Investors could potentially spend all of their investment income before the annual income taxes come due. This could render them unable to pay taxes, leaving the IRS with the difficult and expensive job of collecting the taxes owed. It is primarily this risk that motivates the government to sometimes require backup withholding taxes to be levied by financial institutions at the time investment income is earned.

Members who receive at least $10 in cooperative patronage dividends, reported on IRS Form 1099-PATR, might also be subject to backup withholding as well.

Some taxpayers are exempt from backup withholding.
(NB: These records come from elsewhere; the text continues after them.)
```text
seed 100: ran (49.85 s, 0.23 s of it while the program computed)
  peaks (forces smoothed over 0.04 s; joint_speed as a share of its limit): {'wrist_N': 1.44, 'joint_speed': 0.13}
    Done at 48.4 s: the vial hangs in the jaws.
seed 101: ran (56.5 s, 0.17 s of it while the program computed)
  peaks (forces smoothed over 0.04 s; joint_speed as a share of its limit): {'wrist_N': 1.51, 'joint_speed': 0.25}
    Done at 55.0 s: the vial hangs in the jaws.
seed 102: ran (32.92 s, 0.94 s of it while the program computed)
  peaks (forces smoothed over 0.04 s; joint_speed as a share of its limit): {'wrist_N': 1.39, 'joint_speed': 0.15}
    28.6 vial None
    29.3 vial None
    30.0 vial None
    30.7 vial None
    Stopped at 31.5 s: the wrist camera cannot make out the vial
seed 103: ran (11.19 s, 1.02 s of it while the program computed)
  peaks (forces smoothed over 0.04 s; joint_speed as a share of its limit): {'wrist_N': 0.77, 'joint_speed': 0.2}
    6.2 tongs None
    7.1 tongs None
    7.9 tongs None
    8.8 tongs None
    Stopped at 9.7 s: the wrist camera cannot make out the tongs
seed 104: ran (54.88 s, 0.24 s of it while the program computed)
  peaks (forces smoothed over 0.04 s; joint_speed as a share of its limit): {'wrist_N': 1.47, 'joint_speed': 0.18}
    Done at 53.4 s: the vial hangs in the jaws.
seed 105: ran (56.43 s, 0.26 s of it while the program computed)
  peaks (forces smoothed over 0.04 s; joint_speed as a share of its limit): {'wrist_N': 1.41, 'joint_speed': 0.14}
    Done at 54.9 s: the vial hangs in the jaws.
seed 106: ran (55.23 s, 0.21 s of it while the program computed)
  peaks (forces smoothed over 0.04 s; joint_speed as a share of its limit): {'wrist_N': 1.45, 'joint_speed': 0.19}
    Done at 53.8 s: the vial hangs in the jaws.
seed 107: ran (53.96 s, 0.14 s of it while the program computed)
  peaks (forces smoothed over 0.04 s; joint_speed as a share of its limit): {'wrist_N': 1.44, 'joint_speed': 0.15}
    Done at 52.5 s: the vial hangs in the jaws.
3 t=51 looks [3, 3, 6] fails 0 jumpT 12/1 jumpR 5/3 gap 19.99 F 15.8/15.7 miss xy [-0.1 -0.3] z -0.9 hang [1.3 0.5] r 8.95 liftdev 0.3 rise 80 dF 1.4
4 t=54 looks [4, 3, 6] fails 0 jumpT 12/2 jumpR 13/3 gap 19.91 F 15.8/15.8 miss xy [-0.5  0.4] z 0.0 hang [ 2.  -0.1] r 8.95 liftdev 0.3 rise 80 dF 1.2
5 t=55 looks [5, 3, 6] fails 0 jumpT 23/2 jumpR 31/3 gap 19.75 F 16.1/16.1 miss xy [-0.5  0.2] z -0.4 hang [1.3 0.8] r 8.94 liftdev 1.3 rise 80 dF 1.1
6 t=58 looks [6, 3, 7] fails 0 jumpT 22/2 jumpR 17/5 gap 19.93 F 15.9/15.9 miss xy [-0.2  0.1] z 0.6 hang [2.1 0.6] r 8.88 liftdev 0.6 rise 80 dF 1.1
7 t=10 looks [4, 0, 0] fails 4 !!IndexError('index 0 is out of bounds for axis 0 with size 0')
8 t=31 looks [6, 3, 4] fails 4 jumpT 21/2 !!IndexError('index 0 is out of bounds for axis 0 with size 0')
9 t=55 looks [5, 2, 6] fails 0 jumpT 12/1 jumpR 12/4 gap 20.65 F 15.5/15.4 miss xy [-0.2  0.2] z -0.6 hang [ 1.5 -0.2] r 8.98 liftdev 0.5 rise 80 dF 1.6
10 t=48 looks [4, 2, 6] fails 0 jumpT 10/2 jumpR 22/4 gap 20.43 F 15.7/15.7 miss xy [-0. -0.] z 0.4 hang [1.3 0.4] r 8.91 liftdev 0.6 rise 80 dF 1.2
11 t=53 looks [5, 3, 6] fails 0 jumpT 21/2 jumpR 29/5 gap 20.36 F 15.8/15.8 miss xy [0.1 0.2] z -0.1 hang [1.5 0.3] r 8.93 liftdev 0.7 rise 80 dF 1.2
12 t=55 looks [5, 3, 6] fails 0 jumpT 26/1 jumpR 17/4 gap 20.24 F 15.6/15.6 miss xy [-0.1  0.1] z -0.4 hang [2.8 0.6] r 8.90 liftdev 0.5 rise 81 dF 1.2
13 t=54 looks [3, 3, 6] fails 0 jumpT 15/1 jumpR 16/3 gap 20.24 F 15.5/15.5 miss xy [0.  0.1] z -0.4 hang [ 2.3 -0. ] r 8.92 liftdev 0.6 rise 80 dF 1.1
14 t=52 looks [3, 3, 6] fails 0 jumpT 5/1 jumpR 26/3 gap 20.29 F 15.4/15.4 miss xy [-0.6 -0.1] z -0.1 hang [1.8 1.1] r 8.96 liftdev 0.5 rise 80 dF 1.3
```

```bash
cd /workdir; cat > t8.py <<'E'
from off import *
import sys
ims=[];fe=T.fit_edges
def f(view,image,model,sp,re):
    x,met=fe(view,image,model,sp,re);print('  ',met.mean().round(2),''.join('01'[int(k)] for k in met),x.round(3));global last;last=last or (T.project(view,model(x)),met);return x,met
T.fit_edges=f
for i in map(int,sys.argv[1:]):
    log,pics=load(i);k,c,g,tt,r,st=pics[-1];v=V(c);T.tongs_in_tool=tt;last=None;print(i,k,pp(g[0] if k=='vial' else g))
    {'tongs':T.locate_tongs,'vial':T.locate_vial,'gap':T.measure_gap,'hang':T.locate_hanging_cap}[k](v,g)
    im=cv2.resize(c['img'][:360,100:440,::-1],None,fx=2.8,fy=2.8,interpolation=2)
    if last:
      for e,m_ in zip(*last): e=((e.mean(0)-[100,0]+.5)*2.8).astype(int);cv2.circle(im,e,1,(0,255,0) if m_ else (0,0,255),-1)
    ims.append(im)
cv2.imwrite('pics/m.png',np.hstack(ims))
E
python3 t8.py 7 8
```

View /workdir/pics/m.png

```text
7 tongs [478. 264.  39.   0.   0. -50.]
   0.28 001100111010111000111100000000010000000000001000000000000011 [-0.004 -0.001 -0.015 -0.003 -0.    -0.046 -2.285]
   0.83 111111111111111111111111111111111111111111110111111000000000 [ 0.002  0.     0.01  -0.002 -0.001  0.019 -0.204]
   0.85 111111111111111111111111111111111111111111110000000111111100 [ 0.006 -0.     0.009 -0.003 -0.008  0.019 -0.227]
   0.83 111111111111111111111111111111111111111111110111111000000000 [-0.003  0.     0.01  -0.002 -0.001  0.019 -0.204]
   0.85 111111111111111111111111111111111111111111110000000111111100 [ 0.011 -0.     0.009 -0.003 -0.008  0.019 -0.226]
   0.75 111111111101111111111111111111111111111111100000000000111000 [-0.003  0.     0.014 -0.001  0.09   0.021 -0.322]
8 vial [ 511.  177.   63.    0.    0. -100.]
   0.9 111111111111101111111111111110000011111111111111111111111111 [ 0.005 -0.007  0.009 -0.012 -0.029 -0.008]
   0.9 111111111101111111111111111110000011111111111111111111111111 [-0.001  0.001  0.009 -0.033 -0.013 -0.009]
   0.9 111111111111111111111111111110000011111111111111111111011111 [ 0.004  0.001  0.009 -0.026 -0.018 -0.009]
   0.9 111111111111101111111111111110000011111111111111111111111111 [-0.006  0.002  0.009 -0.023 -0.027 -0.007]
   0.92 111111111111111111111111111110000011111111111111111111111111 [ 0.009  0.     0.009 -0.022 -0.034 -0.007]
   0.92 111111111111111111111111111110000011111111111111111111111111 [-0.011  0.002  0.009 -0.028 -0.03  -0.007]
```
If you've reported your name and Social Security number (SSN) to the payer with Form W-9 and it matches the IRS documentation and if the IRS has not notified you that you are subject to mandatory backup withholding, you could be exempt.

Payments Subject to Backup Withholding

For those not exempt, the following are common payment types that could be subject to backup withholding:
  • Interest
  • Dividends
  • Government transfers
  • Rents
  • Royalties
  • Commissions
  • Gambling winnings
  • Patronage
  • Payments from brokers on securities transactions
  • Payments from fishing boat operators

Backup withholding is used by the IRS to make sure it collects taxes on income that an investor may have already spent before his or her tax bill comes due.

Withholding Due to Incorrect Information

Taxpayers may also be subject to backup withholding if they did not provide the correct TIN or if they did not report dividend, interest, or patronage dividend income to the IRS. Other types of payments also subject to backup withholding include rents, royalty payments, profits, commissions, fees, and other payments for work as an independent contractor. Gambling winnings may also be subject to backup withholding if they were not subject to standard gambling withholding.

If a contractor or investor does not provide the correct TIN to receive payments that are reportable on Form 1099, the payer is required to withhold at a rate of 24%. Payers might also be required to withhold at that rate if the IRS informs them that the payee's underreported interest or dividends on their income tax returns. In such an instance, the tax filer will be notified four times over 120 days of the issue and the intent to institute backup withholding.

If a tax filer’s 1099 indicates backup withholding, that amount can be applied as a credit against any income tax filing for that year.

Withholding Due to Unreported Investment Income

The IRS may also require backup withholding if you or your broker don't (or didn't) report dividend or interest income received from investments held. This is less common due to automated reporting by most brokerage firms.

If you fail to report or underreported interest or dividends, the IRS will notify you via four notices mailed to your home address over a period of seven months regarding future backup withholding.

Is Backup Withholding a Bad Thing?

It could be a bad thing since it ties up money with the IRS that could otherwise be used for investment purposes. If you are subject to backup withholding, however, you may receive some of that money back as a tax refund.

Who Is Exempt From Backup Withholding?

Most American citizens are exempted from backup withholding so long as their tax identification number or social security number is on file with their broker, and corresponds with their legal name. Retirement accounts and unemployment income are also exempted.

Who Is Subject to Backup Withholding?

You may be subject to backup withholding if you are a foreign citizen, or are an American who has not provided your correct TIN/SSN, made the proper certifications, or reported all your taxable interest and dividends on your tax return to the IRS.

The Bottom Line

The IRS imposes backup withholding on certain investment income to prevent tax shortfalls, but the practice also ties up funds that could otherwise be invested. Thankfully, most Americans are exempted from backup withholding, so long as a social security number or taxpayer ID is on file and matches the personal information of the brokerage account holder.